The awesome number of mass punishments meted out to suspected black rebels often reflected nothing more than sheer hysteria. Although some whites thought their worst fears were about to be realized, the fact remains that the slaves failed to execute a major wartime rebellion. That failure was something the postwar white South chose to recall, as did certain black leaders eager to calm post-emancipation fears of a wave of black terror. “We never inaugurated a servile insurrection,” Georgia freedmen would memorialize the legislature in 1866, exaggerating their race’s submission.

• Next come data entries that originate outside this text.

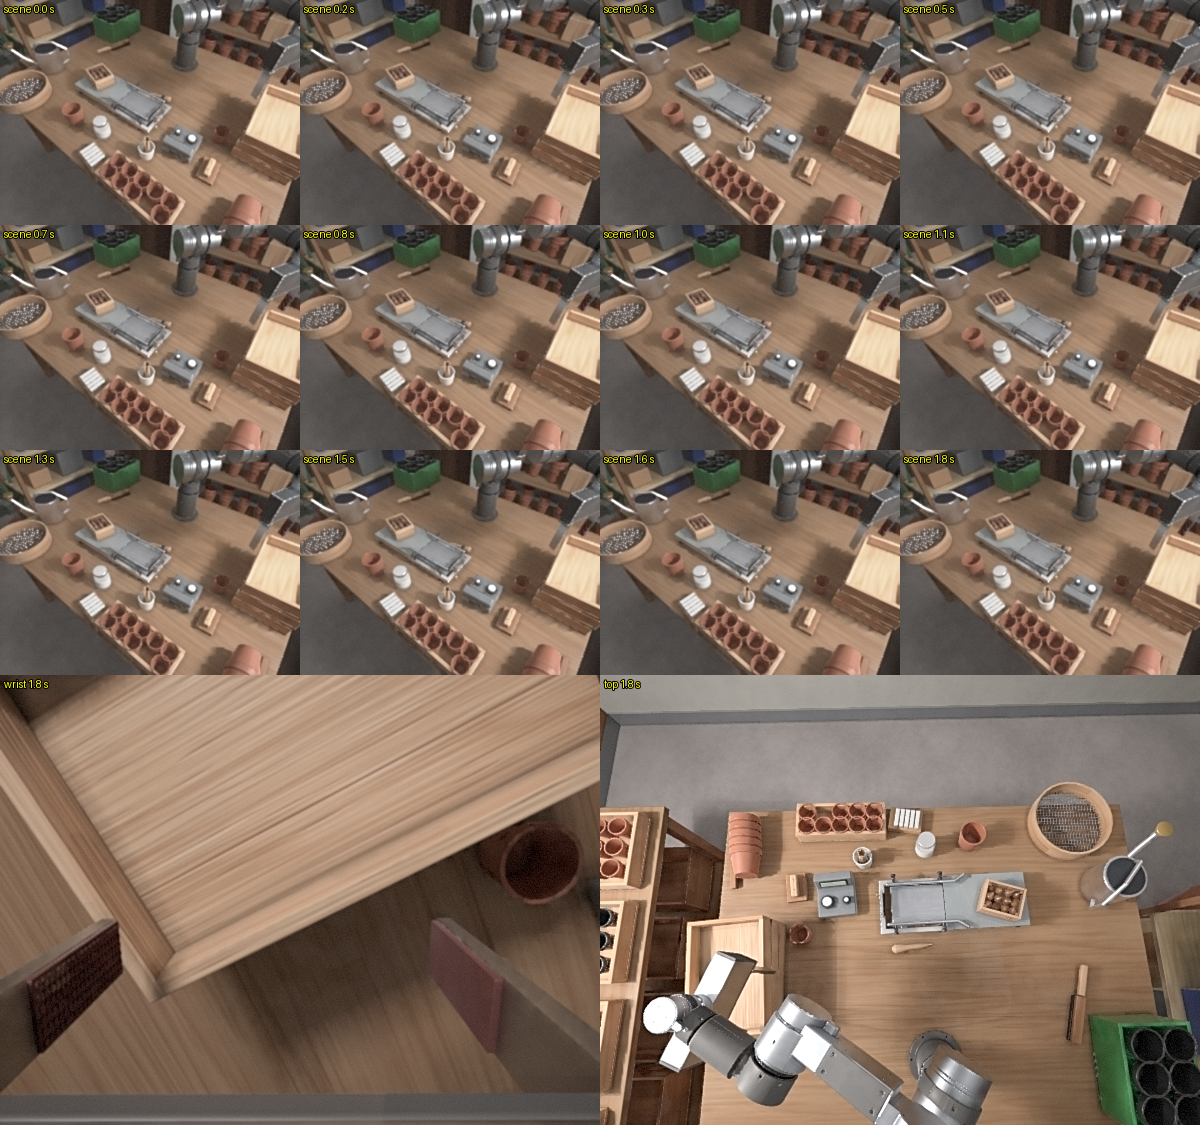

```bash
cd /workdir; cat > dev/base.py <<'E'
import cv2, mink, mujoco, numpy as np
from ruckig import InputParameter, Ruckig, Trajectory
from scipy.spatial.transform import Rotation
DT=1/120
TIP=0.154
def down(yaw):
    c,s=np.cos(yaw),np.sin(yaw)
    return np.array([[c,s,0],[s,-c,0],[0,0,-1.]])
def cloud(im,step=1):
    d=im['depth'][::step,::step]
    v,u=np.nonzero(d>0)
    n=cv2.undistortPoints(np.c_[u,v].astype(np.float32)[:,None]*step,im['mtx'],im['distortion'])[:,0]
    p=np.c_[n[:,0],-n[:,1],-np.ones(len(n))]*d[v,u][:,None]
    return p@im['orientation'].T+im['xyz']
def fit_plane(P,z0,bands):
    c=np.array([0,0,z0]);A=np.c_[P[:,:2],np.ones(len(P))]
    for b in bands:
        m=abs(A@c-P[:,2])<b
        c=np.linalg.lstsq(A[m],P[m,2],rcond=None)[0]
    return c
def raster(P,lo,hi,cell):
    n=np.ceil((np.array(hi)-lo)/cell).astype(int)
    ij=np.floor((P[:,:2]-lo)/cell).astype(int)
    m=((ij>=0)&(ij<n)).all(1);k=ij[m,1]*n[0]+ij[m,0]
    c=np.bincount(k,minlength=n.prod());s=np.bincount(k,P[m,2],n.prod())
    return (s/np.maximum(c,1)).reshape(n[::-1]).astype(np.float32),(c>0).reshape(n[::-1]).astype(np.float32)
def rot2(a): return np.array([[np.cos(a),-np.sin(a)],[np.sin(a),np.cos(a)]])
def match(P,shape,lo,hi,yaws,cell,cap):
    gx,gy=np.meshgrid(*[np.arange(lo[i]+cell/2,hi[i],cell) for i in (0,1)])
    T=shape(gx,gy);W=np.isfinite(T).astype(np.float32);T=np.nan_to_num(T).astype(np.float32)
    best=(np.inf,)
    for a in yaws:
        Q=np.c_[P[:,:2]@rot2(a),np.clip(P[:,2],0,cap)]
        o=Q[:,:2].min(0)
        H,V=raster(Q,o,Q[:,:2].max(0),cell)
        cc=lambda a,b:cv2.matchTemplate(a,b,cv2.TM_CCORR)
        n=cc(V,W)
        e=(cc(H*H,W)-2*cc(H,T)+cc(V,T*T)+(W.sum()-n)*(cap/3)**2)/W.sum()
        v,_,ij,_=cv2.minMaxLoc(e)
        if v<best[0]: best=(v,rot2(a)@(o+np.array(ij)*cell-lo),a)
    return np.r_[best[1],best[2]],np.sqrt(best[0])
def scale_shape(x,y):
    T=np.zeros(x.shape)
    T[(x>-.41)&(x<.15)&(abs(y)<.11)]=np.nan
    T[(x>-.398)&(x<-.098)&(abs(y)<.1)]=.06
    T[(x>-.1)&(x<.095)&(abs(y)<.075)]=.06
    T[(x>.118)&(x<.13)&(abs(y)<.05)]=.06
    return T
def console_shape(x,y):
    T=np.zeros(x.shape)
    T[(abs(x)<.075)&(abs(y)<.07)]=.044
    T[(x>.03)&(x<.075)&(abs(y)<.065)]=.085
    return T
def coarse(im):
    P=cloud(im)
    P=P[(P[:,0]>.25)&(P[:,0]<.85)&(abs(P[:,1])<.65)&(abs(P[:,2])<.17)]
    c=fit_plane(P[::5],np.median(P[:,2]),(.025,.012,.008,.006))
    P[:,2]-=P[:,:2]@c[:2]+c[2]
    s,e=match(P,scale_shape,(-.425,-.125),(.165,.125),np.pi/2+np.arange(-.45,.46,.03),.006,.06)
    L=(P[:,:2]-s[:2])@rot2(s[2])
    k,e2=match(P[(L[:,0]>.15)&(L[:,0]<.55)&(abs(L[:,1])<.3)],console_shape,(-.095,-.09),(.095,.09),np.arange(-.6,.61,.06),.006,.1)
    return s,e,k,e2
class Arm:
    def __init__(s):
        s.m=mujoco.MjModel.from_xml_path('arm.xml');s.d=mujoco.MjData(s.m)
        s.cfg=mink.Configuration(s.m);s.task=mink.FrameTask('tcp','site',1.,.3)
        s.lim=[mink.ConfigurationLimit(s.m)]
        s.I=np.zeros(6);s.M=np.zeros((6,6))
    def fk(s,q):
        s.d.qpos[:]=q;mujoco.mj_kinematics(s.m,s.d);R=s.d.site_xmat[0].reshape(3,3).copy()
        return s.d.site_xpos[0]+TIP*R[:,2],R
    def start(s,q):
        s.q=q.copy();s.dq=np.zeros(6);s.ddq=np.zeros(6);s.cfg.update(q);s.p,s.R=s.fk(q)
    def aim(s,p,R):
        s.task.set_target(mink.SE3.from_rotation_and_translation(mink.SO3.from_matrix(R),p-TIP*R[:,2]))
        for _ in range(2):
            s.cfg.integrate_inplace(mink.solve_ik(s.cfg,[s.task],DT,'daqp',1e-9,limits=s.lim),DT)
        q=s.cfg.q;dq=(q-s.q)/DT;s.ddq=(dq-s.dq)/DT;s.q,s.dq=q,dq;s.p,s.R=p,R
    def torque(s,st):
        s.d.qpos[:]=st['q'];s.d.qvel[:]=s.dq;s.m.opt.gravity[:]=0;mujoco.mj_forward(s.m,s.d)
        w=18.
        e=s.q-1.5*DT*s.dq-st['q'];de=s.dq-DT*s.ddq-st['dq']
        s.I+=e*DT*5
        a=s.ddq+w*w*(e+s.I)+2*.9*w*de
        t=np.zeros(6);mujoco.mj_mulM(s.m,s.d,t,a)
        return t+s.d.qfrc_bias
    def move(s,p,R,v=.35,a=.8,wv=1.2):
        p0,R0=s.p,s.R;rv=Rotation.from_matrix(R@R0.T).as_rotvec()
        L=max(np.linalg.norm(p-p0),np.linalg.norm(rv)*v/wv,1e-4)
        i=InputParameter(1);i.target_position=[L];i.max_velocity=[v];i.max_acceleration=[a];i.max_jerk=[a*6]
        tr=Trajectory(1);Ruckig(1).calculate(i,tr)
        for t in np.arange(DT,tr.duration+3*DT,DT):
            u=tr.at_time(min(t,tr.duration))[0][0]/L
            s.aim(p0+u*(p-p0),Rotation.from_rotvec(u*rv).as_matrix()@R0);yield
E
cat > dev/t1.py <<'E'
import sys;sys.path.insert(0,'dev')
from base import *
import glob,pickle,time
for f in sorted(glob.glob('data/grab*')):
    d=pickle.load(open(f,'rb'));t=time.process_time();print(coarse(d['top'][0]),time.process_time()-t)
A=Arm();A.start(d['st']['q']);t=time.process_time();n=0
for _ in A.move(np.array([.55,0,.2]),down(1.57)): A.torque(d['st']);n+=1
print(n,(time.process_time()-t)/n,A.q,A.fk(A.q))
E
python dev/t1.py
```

We stayed peaceably at our homes, and labored with our usual industry. While you were absent fighting in the field, though we knew our power at the same time, and would frequently speak of it. We knew then it was in our power to rise, fire your houses, burn your barns, railroads, and discommode you in a thousand ways, so much so, that we could have swept the country, like a fearful tornado. But we preferred then as we do now, to wait on God, and trust to the instincts of your humanity.110

With different degrees of emphasis, some observers ascribed the absence of any large-scale servile insurrection to “the habit of patience” that bondage had instilled in black people. Thomas Wentworth Higginson, for example, an abolitionist Union officer commanding a black regiment in the South, often asked himself why “this capacity of daring and endurance” he observed in his soldiers had not kept the South “in a perpetual flame of insurrection.” One answer, he reflected, must lie somewhere “in the peculiar temperament of the races, in their religious faith, and in the habit of patience that centuries had fortified.”111

But the discussions which Colonel Higginson had with his own men revealed that “the habit of patience” explained rather little. Around the campfires, at least, when any of the black soldiers broached the subject of insurrection, they spoke of a lack of information, money, arms, drill, organization, and mutual confidence—“the tradition” that nearly every revolt had been betrayed at the outset. “The shrewder men all said substantially the same thing,” Higginson observed. “What was the use of insurrection, where everything was against them?” To many blacks, in fact, talk of rebellion was simply “fool talk,” a suicidal form of resistance. By mid-1862, the Christian Recorder, a black newspaper in Philadelphia, had lost its patience with those northern whites who envisioned a slave uprising as the death gasp of the Confederacy. When the war first broke out, the editor noted, and the North had expected a quick triumph, the mere hint of a slave rebellion would have aroused nationwide indignation.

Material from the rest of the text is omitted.